In something that looks like a dream world, an idyllic parody of the American lifestyle, an alien spaceship lands behind a hill and digs itself down into the soil. A boy, David, sees it - but his parents thinks it's a dream. The next morning his father is changed and has a weird scar on his neck. He's taken, controlled by the aliens and soon everyone is controlled by a device deeply injected into their neck. David finds a friend in the school nurse Linda and together they decides to strike back and try to stop the aliens taking over their friends, families and the whole earth...

It's easy to blame Invaders from Mars to be a strictly special effects-driven flick. Maybe it is, in on way, but it's also a full-blown adventure and has some of the most ambitious visuals I've seen in one of these trashier, more exploitative, big budget films from the time. The effects is actually excellent. From the visuals stuff to the AWESOME rubber monsters stumbling around in the underground spaceship. This is very creative puppeteering and it took me a while to figure out how the creatures were constructed. Hooper goes for a big look, with big sets and wide angles - and it fits the style of the film perfectly. Many other directors would have done it more claustrophobic, but here it's just big and wide and lots of colours.

Karen Black is one of my favourite actresses and while I can agree that her look got odder and odder over the years, I must say she looks beautiful and sharp here as the nurse being the sidekick to our boy-hero David (Hunter Carson, which also is her son in real life). Poor Timothy Bottoms, a wonderful actor with extreme bad luck in his career, gets another flat character to play, even if he seems to enjoy himself when he's going bad than when he's playing a normal father. James Karen, a welcome face in eighties horror, has a smaller but cool part as the military leading the operations against the aliens. Gotta love that guy. Oh, lets not forget Louise Fletcher, who plays one of her classic psycho-ladies - and she's great as usual.

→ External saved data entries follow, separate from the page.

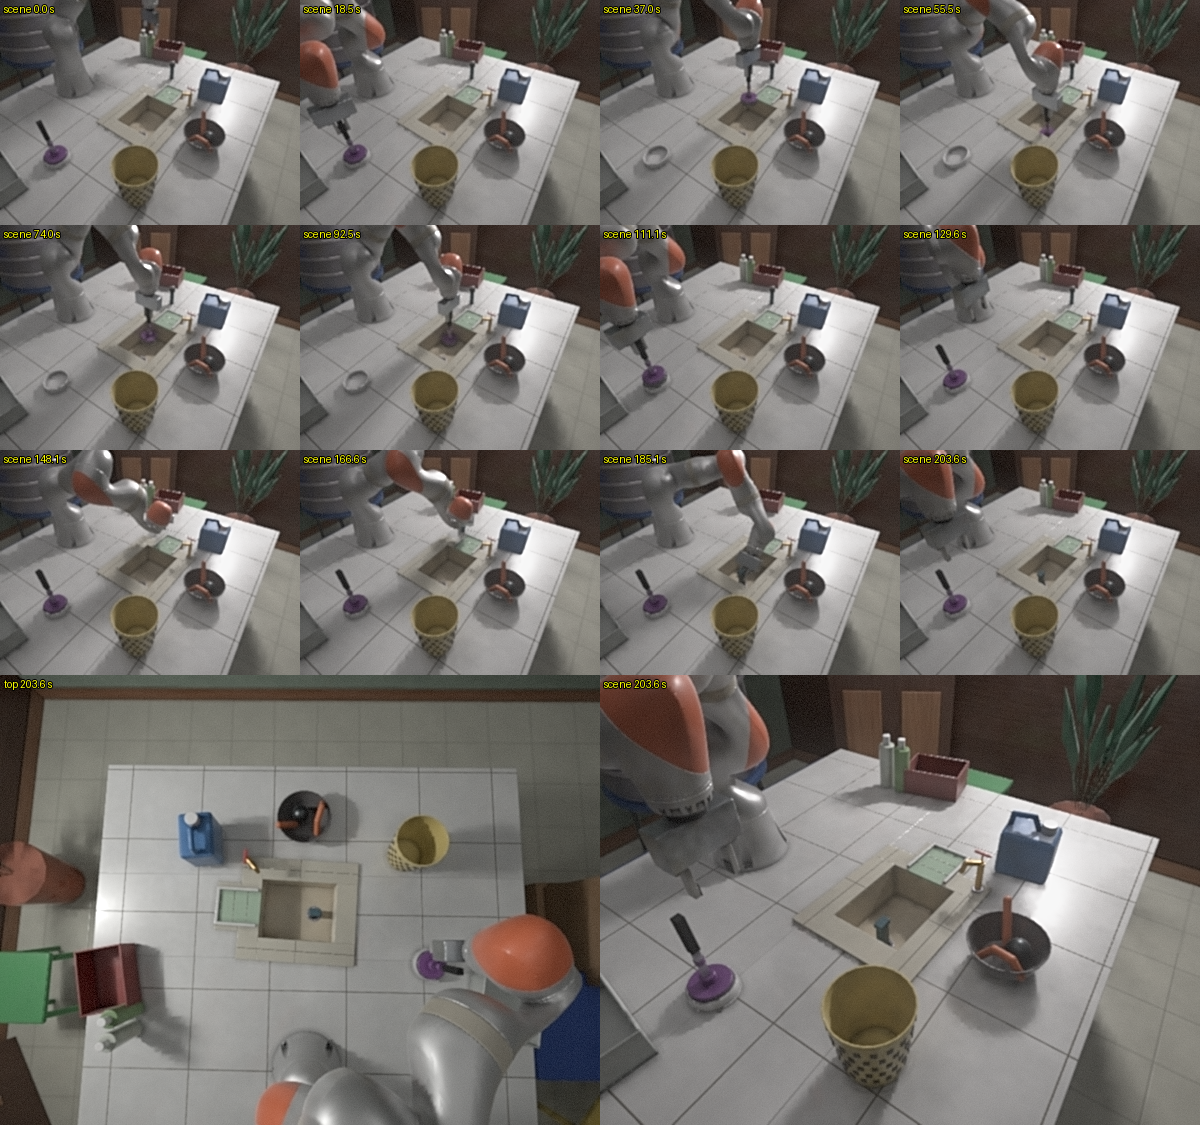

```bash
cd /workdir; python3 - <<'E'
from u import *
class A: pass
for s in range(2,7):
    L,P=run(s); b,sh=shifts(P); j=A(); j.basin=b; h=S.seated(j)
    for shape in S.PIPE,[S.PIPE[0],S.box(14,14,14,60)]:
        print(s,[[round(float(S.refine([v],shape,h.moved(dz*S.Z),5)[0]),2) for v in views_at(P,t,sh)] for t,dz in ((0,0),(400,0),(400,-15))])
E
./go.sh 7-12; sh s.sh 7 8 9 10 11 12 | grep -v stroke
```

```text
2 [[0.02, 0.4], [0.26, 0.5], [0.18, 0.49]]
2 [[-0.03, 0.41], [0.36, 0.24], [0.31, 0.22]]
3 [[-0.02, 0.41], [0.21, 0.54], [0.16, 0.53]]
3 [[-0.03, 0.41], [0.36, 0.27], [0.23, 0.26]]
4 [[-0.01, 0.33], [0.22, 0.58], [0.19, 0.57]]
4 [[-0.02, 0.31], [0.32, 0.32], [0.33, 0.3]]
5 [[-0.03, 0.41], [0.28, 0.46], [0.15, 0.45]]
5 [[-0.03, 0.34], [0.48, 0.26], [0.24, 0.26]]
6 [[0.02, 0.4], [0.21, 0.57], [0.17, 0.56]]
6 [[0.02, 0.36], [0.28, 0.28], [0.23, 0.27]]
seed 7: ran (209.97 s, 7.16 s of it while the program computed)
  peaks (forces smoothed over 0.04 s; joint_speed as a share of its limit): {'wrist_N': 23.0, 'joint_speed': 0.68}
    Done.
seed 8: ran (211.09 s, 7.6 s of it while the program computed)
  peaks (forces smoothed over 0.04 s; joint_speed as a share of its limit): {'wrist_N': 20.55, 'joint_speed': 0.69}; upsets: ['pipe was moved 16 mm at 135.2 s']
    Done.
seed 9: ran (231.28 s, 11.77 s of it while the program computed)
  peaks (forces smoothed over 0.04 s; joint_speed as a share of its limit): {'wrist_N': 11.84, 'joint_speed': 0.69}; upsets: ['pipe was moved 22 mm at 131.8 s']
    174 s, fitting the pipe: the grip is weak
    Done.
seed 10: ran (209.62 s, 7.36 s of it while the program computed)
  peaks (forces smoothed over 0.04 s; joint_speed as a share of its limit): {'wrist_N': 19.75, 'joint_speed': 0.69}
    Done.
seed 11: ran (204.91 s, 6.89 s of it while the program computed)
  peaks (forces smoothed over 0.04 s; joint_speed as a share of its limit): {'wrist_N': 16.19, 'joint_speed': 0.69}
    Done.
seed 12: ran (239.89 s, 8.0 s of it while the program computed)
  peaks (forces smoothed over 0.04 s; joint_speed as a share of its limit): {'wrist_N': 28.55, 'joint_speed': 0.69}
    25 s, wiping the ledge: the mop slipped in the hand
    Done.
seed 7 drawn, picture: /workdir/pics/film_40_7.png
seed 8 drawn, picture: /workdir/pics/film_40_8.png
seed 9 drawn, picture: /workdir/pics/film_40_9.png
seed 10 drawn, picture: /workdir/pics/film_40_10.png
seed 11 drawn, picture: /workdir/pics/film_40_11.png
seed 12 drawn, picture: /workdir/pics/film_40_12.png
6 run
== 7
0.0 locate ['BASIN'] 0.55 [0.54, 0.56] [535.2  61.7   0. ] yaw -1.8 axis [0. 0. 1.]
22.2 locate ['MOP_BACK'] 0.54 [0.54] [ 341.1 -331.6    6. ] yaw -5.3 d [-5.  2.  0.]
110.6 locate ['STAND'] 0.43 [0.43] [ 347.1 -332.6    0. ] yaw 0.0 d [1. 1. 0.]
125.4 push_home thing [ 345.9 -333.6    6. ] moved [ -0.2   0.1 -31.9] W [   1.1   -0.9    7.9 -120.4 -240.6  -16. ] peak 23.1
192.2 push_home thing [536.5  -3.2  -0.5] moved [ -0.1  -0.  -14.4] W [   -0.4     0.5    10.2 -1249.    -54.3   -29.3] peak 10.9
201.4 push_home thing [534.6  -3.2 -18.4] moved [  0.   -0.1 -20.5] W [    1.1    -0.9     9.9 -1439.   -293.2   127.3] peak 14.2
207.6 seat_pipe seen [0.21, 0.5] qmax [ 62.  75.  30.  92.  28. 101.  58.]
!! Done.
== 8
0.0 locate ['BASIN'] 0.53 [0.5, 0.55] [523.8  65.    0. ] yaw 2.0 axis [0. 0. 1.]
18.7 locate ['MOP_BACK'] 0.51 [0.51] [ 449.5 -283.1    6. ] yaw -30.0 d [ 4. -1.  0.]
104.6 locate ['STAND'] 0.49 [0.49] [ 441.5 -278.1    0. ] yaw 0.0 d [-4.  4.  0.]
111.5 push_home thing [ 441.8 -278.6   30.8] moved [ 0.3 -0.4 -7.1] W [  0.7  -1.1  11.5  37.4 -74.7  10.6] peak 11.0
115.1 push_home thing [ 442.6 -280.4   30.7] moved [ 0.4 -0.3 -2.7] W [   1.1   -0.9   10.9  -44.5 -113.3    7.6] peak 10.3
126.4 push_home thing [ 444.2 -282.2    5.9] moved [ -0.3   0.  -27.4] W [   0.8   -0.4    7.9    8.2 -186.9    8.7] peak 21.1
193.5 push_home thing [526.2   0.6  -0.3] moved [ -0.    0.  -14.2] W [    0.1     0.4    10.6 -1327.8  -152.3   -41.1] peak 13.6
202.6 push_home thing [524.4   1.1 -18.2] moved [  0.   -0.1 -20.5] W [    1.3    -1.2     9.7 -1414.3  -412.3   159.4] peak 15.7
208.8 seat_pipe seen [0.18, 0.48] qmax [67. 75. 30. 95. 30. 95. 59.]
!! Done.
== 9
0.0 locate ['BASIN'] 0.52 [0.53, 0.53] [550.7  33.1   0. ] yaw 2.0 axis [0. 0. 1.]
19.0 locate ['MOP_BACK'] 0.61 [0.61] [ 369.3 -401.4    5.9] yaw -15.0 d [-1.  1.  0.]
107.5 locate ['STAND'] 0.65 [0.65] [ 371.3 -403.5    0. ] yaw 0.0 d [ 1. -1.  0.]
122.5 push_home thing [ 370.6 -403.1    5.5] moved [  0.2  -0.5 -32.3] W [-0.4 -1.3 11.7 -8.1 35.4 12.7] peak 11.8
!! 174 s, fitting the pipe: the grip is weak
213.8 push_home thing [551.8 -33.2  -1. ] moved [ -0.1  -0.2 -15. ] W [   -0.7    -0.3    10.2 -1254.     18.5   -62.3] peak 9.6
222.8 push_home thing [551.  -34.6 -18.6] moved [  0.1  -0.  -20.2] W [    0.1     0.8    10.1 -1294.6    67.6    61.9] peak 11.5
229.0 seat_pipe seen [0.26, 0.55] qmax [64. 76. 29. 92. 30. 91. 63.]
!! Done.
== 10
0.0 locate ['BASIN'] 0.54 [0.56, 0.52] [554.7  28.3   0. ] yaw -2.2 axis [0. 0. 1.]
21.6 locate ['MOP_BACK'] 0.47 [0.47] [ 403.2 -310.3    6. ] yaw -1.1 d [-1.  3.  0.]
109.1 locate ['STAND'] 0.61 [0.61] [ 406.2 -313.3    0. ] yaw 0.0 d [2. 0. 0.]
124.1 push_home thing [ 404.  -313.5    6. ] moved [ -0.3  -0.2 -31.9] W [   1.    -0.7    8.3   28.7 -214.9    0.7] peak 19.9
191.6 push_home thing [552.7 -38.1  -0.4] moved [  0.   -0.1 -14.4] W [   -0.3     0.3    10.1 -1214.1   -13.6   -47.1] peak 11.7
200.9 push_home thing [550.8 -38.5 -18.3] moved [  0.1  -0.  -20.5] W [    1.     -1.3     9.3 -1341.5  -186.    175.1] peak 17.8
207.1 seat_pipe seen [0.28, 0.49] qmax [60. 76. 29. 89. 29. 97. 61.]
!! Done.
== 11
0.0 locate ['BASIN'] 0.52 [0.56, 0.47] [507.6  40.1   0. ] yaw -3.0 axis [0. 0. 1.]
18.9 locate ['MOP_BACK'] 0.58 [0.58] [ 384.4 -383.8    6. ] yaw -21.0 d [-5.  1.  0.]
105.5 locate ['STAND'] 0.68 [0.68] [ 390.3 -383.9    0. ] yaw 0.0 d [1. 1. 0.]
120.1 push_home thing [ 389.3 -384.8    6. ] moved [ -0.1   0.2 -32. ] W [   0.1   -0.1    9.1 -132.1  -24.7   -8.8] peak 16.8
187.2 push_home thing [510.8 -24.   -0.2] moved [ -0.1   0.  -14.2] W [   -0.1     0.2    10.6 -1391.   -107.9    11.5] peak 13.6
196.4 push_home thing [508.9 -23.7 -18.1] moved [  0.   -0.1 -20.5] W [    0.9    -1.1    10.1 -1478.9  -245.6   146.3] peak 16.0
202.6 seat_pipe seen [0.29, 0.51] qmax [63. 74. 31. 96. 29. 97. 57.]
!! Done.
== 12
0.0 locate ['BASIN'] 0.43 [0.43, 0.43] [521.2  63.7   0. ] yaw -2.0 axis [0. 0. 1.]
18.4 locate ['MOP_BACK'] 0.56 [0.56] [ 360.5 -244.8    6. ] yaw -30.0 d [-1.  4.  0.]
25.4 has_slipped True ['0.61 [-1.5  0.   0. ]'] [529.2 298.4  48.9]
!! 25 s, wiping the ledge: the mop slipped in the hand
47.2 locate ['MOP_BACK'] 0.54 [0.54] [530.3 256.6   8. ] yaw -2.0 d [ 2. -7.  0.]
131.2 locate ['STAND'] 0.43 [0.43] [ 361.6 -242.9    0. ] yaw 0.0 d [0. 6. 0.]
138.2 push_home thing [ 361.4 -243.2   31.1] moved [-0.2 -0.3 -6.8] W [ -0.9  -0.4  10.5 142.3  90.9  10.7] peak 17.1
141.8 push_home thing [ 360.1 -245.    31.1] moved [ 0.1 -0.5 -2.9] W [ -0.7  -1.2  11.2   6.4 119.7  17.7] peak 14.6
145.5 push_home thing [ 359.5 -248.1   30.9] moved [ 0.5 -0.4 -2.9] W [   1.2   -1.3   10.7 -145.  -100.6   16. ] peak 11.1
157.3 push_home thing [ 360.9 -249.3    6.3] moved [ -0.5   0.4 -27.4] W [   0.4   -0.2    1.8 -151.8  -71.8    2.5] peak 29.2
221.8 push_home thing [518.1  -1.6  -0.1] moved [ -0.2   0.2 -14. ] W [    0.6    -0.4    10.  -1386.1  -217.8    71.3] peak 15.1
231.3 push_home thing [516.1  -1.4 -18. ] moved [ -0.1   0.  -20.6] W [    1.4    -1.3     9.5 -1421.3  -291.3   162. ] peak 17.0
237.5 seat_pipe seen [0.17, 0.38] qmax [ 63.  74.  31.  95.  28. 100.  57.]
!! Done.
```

Very few actresses can give the audience that empty shark-eyed look and it's still damn scary.

Where Lifeforce is dark and moody, with a low-key emotional atmosphere, Invaders from Mars is big, bold and colourful with a weird addition of almost sadistic pleasure - but in a toned down way, almost, to make it fit a younger audience. The slightly disappointing final twist that echoes both the sentimental values of Wizard of Oz and the demented charming stupidity of Umberto Lenzi's Nightmare City leaves us on the edge of the seat. What did he just see? What the fuck is going on? But Hooper is cruel, he's not gonna let us know the final-final twist, instead we can imagine all the horrors meeting the young eyes of Karen Black's son when he opens the door to his parents bedroom.

Invaders from Mars is another very fine film from the fucked-up mind of Tobe Hooper and the juicy wallets of Golan and Globus. Without those two many interesting genre flicks couldn't have been made. Bless them - in a non-religious way.